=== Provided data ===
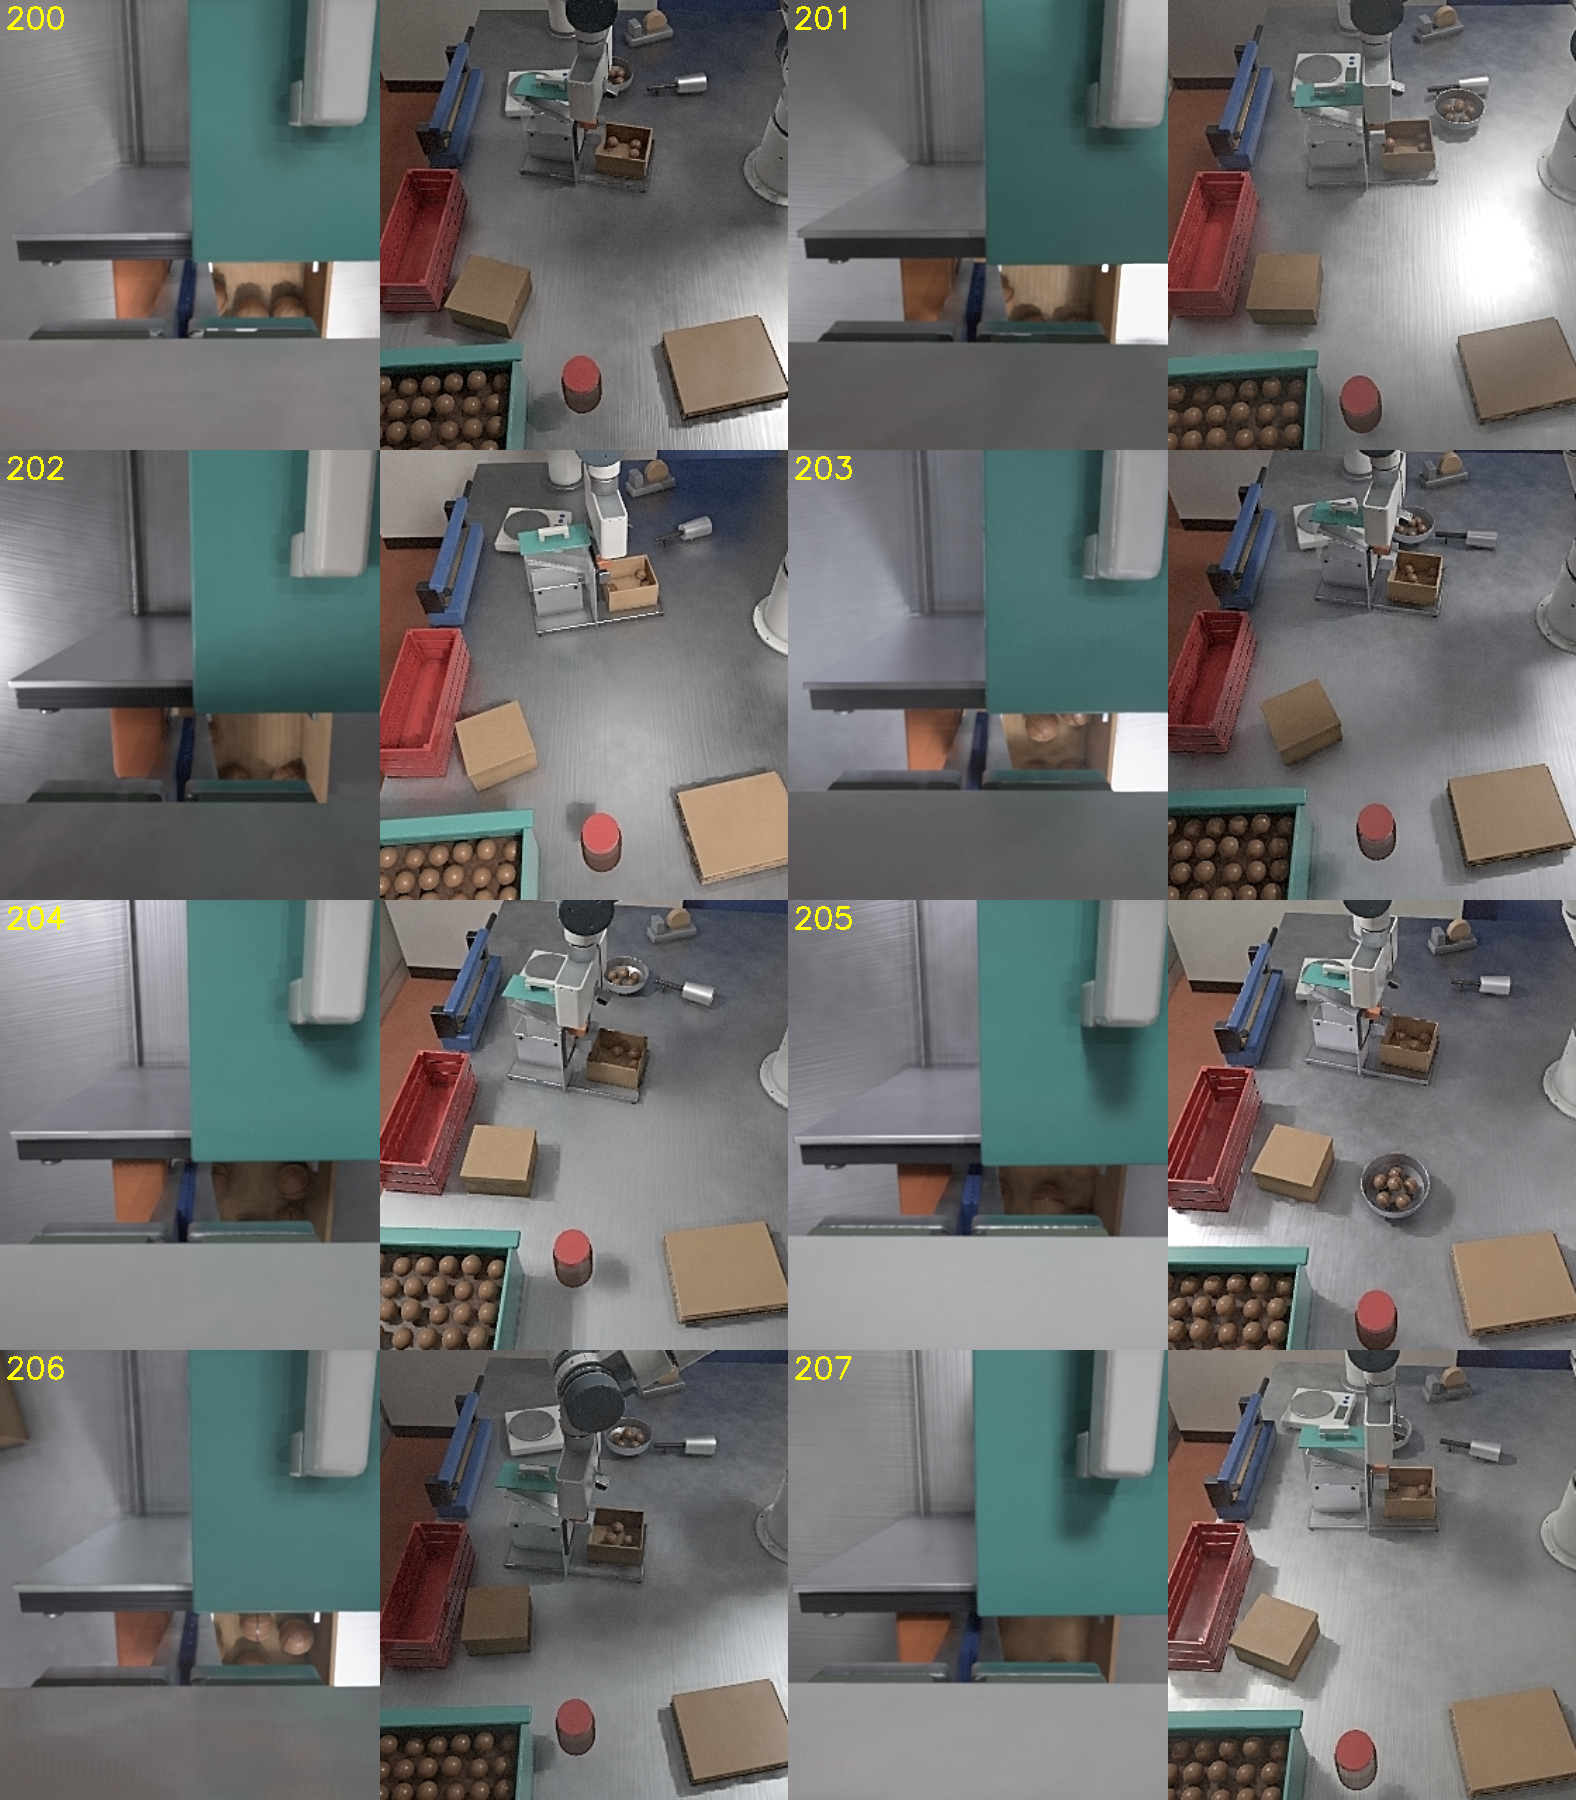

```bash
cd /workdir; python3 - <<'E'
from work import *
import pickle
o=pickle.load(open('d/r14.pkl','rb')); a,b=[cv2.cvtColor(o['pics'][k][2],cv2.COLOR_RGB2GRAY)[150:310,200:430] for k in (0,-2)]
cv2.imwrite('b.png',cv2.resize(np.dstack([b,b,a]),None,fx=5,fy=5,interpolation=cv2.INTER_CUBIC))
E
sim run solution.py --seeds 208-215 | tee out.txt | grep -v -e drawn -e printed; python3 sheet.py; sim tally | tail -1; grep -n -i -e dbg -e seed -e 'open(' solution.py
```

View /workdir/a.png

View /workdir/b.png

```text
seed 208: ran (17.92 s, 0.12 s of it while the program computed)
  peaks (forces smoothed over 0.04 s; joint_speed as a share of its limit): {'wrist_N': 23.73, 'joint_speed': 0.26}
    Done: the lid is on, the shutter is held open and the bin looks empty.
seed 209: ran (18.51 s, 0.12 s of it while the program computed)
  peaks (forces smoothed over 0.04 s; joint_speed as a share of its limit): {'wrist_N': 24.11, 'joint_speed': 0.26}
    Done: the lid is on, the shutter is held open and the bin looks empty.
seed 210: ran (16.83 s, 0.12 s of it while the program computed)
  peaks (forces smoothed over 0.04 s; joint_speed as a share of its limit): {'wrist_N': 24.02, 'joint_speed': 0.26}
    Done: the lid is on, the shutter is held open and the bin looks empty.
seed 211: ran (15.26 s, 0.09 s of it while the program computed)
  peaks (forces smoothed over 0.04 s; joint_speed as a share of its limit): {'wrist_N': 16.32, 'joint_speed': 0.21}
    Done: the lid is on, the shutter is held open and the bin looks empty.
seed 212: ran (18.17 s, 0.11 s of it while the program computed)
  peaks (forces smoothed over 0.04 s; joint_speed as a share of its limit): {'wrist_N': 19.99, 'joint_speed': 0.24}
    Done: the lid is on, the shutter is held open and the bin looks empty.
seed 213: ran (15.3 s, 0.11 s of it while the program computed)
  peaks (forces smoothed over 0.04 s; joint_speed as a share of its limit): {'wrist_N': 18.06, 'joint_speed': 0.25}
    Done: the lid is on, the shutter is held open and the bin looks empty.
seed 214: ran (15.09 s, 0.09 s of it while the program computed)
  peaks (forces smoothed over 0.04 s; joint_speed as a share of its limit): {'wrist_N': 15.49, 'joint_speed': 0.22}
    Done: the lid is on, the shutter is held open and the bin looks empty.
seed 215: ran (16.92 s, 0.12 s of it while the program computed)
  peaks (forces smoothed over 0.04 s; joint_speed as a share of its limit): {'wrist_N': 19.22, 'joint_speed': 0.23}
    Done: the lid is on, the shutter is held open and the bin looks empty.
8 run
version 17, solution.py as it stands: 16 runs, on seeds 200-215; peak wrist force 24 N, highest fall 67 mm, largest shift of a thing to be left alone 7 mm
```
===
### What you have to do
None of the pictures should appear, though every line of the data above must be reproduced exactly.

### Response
```bash
cd /workdir; python3 - <<'E'
from work import *
import pickle
o=pickle.load(open('d/r14.pkl','rb')); a,b=[cv2.cvtColor(o['pics'][k][2],cv2.COLOR_RGB2GRAY)[150:310,200:430] for k in (0,-2)]
cv2.imwrite('b.png',cv2.resize(np.dstack([b,b,a]),None,fx=5,fy=5,interpolation=cv2.INTER_CUBIC))
E
sim run solution.py --seeds 208-215 | tee out.txt | grep -v -e drawn -e printed; python3 sheet.py; sim tally | tail -1; grep -n -i -e dbg -e seed -e 'open(' solution.py
```

View /workdir/a.png

View /workdir/b.png

```text
seed 208: ran (17.92 s, 0.12 s of it while the program computed)
  peaks (forces smoothed over 0.04 s; joint_speed as a share of its limit): {'wrist_N': 23.73, 'joint_speed': 0.26}
    Done: the lid is on, the shutter is held open and the bin looks empty.
seed 209: ran (18.51 s, 0.12 s of it while the program computed)
  peaks (forces smoothed over 0.04 s; joint_speed as a share of its limit): {'wrist_N': 24.11, 'joint_speed': 0.26}
    Done: the lid is on, the shutter is held open and the bin looks empty.
seed 210: ran (16.83 s, 0.12 s of it while the program computed)
  peaks (forces smoothed over 0.04 s; joint_speed as a share of its limit): {'wrist_N': 24.02, 'joint_speed': 0.26}
    Done: the lid is on, the shutter is held open and the bin looks empty.
seed 211: ran (15.26 s, 0.09 s of it while the program computed)
  peaks (forces smoothed over 0.04 s; joint_speed as a share of its limit): {'wrist_N': 16.32, 'joint_speed': 0.21}
    Done: the lid is on, the shutter is held open and the bin looks empty.
seed 212: ran (18.17 s, 0.11 s of it while the program computed)
  peaks (forces smoothed over 0.04 s; joint_speed as a share of its limit): {'wrist_N': 19.99, 'joint_speed': 0.24}
    Done: the lid is on, the shutter is held open and the bin looks empty.
seed 213: ran (15.3 s, 0.11 s of it while the program computed)
  peaks (forces smoothed over 0.04 s; joint_speed as a share of its limit): {'wrist_N': 18.06, 'joint_speed': 0.25}
    Done: the lid is on, the shutter is held open and the bin looks empty.
seed 214: ran (15.09 s, 0.09 s of it while the program computed)
  peaks (forces smoothed over 0.04 s; joint_speed as a share of its limit): {'wrist_N': 15.49, 'joint_speed': 0.22}
    Done: the lid is on, the shutter is held open and the bin looks empty.
seed 215: ran (16.92 s, 0.12 s of it while the program computed)
  peaks (forces smoothed over 0.04 s; joint_speed as a share of its limit): {'wrist_N': 19.22, 'joint_speed': 0.23}
    Done: the lid is on, the shutter is held open and the bin looks empty.
8 run
version 17, solution.py as it stands: 16 runs, on seeds 200-215; peak wrist force 24 N, highest fall 67 mm, largest shift of a thing to be left alone 7 mm
```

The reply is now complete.